A recent study by Falk's team, published in the journal Proceedings of the National Academy of Sciences, investigated which communication strategies are most effective at motivating people to take action on climate change. The findings pointed to the power of future-thinking interventions: for example, asking people to write a letter for a child to read years from now. Such techniques, the study found, are effective at motivating people to change their behavior.

For Falk, the takeaway is both practical and urgent: “We have the technology to build a better climate future. We need to help people see the possibilities for working toward change together.” 

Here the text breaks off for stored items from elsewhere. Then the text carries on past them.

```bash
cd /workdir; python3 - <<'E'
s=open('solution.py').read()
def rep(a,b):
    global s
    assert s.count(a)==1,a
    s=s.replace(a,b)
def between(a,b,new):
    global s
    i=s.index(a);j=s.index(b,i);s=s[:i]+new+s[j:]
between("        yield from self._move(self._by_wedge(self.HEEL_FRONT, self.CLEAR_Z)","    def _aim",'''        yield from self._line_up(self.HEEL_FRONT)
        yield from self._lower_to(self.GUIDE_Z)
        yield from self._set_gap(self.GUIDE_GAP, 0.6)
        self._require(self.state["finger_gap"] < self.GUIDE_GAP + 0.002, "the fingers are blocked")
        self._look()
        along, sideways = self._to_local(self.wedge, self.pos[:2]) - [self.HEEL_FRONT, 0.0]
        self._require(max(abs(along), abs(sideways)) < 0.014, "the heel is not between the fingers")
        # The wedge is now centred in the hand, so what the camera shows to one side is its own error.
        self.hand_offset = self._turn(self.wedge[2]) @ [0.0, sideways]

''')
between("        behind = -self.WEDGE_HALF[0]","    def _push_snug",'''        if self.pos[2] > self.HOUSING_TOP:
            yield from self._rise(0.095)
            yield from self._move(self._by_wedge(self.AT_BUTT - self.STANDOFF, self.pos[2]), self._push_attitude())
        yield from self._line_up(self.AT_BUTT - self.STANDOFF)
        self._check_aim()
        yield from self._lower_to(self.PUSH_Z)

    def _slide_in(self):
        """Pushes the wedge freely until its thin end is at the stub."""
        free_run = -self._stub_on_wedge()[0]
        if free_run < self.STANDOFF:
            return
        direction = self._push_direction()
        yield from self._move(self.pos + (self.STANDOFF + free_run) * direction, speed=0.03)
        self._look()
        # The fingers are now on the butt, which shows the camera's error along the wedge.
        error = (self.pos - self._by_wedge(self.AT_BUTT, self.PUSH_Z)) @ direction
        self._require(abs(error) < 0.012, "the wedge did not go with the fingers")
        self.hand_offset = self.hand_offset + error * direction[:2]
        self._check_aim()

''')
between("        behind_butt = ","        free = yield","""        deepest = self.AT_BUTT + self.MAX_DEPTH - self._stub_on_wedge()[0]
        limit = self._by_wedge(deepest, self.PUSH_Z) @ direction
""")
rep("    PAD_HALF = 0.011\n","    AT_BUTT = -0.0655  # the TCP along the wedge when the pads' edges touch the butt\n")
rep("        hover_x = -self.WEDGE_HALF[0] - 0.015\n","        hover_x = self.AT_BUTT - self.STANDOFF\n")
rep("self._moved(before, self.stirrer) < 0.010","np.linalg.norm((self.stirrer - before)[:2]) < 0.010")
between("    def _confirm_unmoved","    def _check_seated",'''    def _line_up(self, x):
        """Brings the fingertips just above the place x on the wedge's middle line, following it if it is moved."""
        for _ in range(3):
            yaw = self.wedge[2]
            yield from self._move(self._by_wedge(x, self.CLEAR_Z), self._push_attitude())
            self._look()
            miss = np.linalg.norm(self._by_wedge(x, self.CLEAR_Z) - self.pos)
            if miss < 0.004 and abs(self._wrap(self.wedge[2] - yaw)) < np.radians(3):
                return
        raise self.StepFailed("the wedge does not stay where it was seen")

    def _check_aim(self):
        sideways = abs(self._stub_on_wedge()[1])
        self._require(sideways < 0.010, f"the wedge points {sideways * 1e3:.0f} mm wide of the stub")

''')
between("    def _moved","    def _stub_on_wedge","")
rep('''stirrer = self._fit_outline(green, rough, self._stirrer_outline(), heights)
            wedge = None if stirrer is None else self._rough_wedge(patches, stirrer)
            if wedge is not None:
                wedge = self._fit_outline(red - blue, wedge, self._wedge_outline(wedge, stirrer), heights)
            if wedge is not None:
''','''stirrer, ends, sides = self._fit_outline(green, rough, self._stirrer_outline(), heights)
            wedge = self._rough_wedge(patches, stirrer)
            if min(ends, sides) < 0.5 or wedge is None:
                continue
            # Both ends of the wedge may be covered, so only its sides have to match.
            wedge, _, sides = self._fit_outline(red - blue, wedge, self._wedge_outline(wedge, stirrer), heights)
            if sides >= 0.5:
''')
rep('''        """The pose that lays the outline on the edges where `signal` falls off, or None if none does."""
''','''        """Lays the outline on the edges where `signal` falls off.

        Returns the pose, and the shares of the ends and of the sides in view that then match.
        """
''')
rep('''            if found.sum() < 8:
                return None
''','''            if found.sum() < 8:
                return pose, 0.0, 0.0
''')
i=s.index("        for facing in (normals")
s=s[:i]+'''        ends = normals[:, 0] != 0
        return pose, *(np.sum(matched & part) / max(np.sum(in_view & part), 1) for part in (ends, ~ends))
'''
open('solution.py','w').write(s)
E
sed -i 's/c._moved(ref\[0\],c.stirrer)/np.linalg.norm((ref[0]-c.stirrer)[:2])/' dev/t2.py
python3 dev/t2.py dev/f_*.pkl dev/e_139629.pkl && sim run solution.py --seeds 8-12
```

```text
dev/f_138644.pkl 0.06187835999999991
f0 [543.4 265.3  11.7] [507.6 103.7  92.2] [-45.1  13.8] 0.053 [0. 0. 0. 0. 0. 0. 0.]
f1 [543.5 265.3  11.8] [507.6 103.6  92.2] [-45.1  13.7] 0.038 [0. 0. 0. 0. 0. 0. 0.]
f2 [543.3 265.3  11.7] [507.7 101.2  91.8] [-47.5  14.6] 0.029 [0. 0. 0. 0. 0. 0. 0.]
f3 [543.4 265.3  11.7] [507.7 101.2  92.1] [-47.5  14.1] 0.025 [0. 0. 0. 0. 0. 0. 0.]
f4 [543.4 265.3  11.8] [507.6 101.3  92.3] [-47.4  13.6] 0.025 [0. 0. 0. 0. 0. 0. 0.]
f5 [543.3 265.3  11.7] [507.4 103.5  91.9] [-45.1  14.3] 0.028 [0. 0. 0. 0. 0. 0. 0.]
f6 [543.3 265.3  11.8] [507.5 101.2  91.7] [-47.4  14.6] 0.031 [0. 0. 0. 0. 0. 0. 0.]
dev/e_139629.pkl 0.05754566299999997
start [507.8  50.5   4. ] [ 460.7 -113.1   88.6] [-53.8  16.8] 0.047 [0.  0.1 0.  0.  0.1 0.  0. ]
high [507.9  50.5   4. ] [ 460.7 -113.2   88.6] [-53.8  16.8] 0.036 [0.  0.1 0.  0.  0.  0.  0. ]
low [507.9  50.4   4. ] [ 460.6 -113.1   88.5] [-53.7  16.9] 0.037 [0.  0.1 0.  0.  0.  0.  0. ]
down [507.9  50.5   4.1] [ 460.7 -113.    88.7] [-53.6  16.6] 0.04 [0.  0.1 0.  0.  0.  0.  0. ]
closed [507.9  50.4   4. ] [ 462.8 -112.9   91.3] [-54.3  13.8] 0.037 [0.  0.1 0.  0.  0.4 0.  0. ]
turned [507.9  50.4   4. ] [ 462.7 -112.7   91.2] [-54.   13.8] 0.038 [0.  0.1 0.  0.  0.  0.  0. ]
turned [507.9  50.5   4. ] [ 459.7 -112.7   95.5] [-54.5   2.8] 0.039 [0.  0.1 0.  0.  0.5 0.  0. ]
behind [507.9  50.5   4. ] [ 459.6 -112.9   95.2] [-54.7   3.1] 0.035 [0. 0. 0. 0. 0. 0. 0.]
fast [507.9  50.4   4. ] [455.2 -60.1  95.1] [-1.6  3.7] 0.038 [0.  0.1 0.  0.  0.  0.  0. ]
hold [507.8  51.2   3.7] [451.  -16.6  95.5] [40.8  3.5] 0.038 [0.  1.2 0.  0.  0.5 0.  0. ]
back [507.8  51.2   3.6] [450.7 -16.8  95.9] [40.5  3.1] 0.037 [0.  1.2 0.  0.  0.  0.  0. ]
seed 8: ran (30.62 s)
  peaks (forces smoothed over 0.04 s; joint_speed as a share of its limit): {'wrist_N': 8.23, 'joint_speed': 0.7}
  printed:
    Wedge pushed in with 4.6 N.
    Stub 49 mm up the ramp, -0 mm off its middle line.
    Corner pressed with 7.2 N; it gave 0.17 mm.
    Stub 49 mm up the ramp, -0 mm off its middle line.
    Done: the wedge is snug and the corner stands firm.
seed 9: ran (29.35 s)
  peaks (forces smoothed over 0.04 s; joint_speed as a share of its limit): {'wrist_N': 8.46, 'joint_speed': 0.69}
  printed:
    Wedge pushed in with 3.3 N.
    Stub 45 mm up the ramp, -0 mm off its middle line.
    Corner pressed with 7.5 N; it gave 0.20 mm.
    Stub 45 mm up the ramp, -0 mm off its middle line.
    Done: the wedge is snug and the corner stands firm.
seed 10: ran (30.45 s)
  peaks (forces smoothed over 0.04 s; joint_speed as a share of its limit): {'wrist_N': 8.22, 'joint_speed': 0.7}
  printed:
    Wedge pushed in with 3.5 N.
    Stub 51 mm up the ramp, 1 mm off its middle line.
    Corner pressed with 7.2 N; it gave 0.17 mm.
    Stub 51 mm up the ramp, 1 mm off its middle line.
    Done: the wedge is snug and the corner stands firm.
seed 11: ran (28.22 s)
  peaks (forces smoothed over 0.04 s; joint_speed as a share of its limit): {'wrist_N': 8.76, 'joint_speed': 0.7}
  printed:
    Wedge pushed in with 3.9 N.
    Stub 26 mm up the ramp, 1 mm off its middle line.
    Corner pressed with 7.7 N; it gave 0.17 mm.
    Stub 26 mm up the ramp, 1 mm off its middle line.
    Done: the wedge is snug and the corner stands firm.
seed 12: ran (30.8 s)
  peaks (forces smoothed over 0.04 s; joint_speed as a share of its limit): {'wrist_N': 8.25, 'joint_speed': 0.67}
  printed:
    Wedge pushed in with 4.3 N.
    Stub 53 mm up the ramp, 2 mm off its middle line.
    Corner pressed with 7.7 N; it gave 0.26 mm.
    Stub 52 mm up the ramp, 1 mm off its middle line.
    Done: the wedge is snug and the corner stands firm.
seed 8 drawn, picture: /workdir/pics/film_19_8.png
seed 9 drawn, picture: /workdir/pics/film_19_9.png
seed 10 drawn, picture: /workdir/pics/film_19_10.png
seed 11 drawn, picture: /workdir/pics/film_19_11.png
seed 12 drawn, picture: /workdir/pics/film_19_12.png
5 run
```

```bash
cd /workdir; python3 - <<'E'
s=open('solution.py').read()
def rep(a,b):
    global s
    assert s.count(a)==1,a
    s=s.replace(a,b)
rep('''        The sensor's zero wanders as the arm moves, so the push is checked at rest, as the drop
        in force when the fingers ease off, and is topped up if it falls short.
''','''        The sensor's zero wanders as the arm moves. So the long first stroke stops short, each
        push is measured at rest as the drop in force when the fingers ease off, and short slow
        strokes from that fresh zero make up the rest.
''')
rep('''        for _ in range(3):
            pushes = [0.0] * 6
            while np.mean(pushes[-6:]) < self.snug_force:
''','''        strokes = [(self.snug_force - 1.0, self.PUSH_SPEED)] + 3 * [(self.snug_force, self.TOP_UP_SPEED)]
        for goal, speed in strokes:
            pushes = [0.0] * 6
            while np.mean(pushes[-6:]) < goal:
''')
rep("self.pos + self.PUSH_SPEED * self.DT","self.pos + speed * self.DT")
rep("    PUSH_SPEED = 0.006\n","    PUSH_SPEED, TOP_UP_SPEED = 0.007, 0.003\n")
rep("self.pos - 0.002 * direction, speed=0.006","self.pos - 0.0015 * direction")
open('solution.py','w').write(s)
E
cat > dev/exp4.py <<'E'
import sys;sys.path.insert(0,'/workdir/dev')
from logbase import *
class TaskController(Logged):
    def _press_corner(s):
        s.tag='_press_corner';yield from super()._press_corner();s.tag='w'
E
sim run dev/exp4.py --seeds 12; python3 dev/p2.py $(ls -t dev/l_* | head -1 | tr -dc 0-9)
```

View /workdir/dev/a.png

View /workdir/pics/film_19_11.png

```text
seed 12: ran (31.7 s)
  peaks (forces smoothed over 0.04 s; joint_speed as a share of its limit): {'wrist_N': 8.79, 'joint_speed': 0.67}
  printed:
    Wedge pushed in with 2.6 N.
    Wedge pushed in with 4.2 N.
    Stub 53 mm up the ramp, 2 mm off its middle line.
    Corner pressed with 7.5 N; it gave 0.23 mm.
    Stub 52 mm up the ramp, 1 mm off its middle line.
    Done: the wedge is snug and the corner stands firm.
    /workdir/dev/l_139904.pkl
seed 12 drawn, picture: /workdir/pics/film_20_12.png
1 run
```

Banet-Weiser is thrilled with Falk’s dedication to climate action in her research and in her vision for the school: “I asked Emily to make climate action a central part of her leadership,” she says. “Understanding how to inspire climate action isn't just an academic exercise; it is one of the most important questions of our time, and one that Annenberg is uniquely equipped to answer. Our faculty and researchers are already making huge strides in addressing the climate crisis, whether that’s FactCheck.org countering climate misinformation, the Polarization Research Lab tracking Americans’ opinions on the issue, or research teams in the Annenberg Public Policy Center working to understand what shapes people’s attitudes, beliefs, and behaviors.”

Empowering Community

Last spring, with support from the Vice Dean’s office, Annenberg’s many postdoctoral fellows gathered at a colloquium to share their research and make connections, a gathering designed to make connections across research networks. In her opening remarks, Falk noted that the most impactful research often emerges from the intersection of different disciplines, communities, and minds, pointing out that discussions between early-career scholars “have the potential to shape new ideas, new collaborations, and new directions of research here at Annenberg and to define the field.”

Falk sees her role as shining a light on discoveries, opening doors for researchers, and building the infrastructure that allows bold ideas to flourish. Whether she is teaching a class, mentoring graduate students, leading a faculty discussion, or designing a new research study, she is guided by the same conviction: that research, done together, can meaningfully change the world.